La Fédération hospitalière de France dévoile ses propositions pour un « hôpital à bout de souffle »

Santé

Plus d’autonomie pour les hôpitaux, restriction de la liberté d’installation des médecins libéraux, révision de la carte des CHU… la Fédération hospitalière de France, porte-voix des établissements publics « à bout de souffle », appelle vendredi 3 février à des réformes de fond, plutôt qu' »au coup par coup ».

Présentée à quelques semaines de la présidentielle, sa « plate-forme » a été élaborée à l’issue d’une consultation en ligne et d’un « tour de France » et entend fournir une cinquantaine de « clés » aux décideurs politiques pour lutter contre les déserts médicaux, réorganiser les hôpitaux ou encore rénover leurs modes de financement. « Il est devenu urgent d’en finir avec la politique des économies au rabot, conduite au coup par coup, sans réorganisation globale », dénonce la FHF, en référence notamment aux 3 milliards d’euros d’économies demandés à l’hôpital sur trois ans depuis 2015.

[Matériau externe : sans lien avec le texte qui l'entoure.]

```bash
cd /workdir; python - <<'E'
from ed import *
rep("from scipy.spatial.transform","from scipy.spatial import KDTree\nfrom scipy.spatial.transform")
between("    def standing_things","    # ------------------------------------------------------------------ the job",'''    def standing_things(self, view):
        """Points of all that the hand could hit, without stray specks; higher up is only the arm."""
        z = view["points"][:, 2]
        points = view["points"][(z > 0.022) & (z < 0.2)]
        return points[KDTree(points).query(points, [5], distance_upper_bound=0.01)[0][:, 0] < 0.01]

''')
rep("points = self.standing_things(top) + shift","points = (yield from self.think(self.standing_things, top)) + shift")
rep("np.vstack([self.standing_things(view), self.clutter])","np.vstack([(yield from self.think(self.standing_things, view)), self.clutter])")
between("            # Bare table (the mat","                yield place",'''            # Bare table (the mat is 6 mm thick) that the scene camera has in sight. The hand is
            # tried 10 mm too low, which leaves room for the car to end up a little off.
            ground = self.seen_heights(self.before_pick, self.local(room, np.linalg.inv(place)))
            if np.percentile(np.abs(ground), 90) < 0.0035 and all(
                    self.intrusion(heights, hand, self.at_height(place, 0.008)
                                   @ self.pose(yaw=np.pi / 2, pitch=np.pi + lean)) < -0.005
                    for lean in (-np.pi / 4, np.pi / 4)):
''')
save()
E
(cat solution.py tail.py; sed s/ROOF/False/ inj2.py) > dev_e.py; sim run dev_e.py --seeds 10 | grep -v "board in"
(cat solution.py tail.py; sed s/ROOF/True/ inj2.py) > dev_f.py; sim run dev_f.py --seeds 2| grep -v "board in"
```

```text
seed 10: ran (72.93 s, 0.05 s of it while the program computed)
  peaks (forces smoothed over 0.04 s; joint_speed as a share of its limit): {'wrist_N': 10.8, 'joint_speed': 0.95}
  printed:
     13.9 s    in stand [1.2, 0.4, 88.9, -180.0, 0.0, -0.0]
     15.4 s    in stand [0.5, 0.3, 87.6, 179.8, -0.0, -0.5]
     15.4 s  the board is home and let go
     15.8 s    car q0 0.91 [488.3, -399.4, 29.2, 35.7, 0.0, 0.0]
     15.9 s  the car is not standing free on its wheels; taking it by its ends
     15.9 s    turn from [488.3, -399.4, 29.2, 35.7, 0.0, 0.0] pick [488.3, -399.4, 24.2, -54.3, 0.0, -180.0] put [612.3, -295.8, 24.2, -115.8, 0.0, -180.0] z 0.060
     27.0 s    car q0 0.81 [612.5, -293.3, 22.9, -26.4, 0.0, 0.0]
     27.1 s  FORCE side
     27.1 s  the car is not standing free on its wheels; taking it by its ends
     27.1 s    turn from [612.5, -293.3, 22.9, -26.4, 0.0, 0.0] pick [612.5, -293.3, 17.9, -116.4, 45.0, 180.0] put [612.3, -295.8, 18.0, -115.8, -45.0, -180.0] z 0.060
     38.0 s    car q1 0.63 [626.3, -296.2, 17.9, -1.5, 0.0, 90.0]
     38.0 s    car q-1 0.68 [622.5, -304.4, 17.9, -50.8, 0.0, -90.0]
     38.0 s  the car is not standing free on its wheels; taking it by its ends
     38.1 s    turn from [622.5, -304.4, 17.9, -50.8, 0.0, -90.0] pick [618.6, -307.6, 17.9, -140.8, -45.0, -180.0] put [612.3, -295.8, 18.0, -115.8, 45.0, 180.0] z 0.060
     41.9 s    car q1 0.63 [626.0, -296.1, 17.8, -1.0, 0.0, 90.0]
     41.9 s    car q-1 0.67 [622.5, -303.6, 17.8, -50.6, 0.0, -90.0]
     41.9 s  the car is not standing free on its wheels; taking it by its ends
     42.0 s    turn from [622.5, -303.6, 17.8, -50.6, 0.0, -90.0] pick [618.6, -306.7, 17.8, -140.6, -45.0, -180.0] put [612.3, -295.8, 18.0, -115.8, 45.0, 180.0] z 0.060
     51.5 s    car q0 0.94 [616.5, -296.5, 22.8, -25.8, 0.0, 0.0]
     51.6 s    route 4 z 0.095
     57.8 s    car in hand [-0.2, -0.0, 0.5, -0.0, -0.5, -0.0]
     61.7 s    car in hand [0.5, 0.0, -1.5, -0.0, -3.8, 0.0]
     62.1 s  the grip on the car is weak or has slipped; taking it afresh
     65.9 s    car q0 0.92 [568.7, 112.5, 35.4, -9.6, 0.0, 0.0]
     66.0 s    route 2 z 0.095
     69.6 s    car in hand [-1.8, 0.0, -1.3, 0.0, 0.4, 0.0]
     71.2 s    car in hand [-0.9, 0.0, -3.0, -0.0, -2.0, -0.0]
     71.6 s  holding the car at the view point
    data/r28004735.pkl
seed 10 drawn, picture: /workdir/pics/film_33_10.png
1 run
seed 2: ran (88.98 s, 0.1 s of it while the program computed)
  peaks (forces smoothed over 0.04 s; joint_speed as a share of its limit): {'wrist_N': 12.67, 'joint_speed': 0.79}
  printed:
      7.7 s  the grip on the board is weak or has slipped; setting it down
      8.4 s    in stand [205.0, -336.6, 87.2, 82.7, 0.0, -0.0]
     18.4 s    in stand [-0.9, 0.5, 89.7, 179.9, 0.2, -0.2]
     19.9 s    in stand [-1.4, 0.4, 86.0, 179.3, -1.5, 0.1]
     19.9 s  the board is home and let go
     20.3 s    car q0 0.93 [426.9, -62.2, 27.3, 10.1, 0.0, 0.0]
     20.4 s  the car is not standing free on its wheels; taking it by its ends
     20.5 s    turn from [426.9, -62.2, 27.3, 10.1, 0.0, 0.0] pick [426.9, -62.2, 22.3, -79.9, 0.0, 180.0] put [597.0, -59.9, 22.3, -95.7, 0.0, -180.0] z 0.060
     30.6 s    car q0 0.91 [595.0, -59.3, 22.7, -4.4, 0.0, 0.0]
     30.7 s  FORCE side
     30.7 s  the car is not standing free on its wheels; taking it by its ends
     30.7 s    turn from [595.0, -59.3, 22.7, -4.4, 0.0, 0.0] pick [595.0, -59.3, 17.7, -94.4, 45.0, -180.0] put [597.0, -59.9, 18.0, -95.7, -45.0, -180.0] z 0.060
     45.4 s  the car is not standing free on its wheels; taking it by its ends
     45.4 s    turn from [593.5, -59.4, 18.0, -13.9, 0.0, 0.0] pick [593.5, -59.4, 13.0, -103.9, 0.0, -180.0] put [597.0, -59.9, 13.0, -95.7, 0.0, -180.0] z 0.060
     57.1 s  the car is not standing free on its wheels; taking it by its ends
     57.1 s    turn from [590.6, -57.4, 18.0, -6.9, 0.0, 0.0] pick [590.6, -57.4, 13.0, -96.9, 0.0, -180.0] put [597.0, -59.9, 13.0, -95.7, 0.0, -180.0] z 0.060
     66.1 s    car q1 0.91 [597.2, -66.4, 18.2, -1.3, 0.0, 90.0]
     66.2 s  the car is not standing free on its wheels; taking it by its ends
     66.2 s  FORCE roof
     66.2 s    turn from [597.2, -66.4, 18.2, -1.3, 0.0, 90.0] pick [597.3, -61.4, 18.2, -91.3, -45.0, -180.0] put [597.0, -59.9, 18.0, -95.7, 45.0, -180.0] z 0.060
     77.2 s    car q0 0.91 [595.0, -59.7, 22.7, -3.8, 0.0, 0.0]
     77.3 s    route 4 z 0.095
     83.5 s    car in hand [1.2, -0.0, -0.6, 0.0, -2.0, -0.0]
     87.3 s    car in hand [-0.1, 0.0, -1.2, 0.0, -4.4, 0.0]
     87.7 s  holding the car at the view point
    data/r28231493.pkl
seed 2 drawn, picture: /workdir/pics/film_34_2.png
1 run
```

Elle « appelle les gouvernants à assumer les réformes à conduire et à cesser des décisions prises nationalement mais non financées » et pénalisantes, comme la réduction du temps de travail des urgentistes ou les revalorisations salariales chez les fonctionnaires. « L’hôpital est sans doute proche d’une situation de burn out », a déclaré le président de la FHF, Frédéric Valletoux. Sa « première exigence » est « d’engager la convergence des contraintes entre tous les acteurs de la santé », a-t-il expliqué dans un point presse, proposant notamment de rendre obligatoire la participation des médecins libéraux à la permanence des soins.

Pour donner plus de souplesse aux hôpitaux, désorganisés, selon la FHF, par la réforme des 35 heures, elle préconise « d’introduire au niveau législatif un dispositif d’autonomie avancée ». Dans ce cadre, les personnels pourraient choisir un nouveau mode d’exercice « combinant augmentation de la durée de travail et renforcement de l’attractivité des rémunérations », afin notamment d’exercer dans plusieurs établissements de leur groupement hospitalier de territoire (GHT).

Pour lutter contre l’absentéisme (de 8 % en moyenne), elle demande le rétablissement du jour de carence, qui rapporterait « 90 millions d’euros ».

Concernant l’accès aux soins, elle suggère d’empêcher les médecins libéraux pratiquant des dépassements d’honoraires de s’installer dans les zones sur-denses. Pour enrayer la pénurie de praticiens dans les hôpitaux publics et le recours onéreux à l’intérim, il faudrait selon elle plafonner les rémunérations dans le privé ou encore créer « un opérateur d’intérim parapublic à honoraires maîtrisés ».

Autant d’éléments qui font bondir le principal syndicat de médecins libéraux, la CSMF. « De quoi je me mêle ? », demande-t-elle à la FHF dans un communiqué. La CSMF préconise plutôt de créer « des statuts d’exercice mixte avec des activités partagées entre l’hôpital et la ville » et de rendre les carrières plus attractives pour les jeunes, « tant à l’hôpital » qu’en ville.

La FHF prône par ailleurs une refondation du modèle hospitalo-universitaire adapté aux nouvelles régions, l’instauration d’un « cinquième risque » de la Sécurité sociale pour l’autonomie des personnes âgées et dépendantes ou encore un financement tenant mieux compte de la précarité des patients accueillis dans le public.

La FHF représente 1 000 hôpitaux et 3 800 établissements médico-sociaux publics.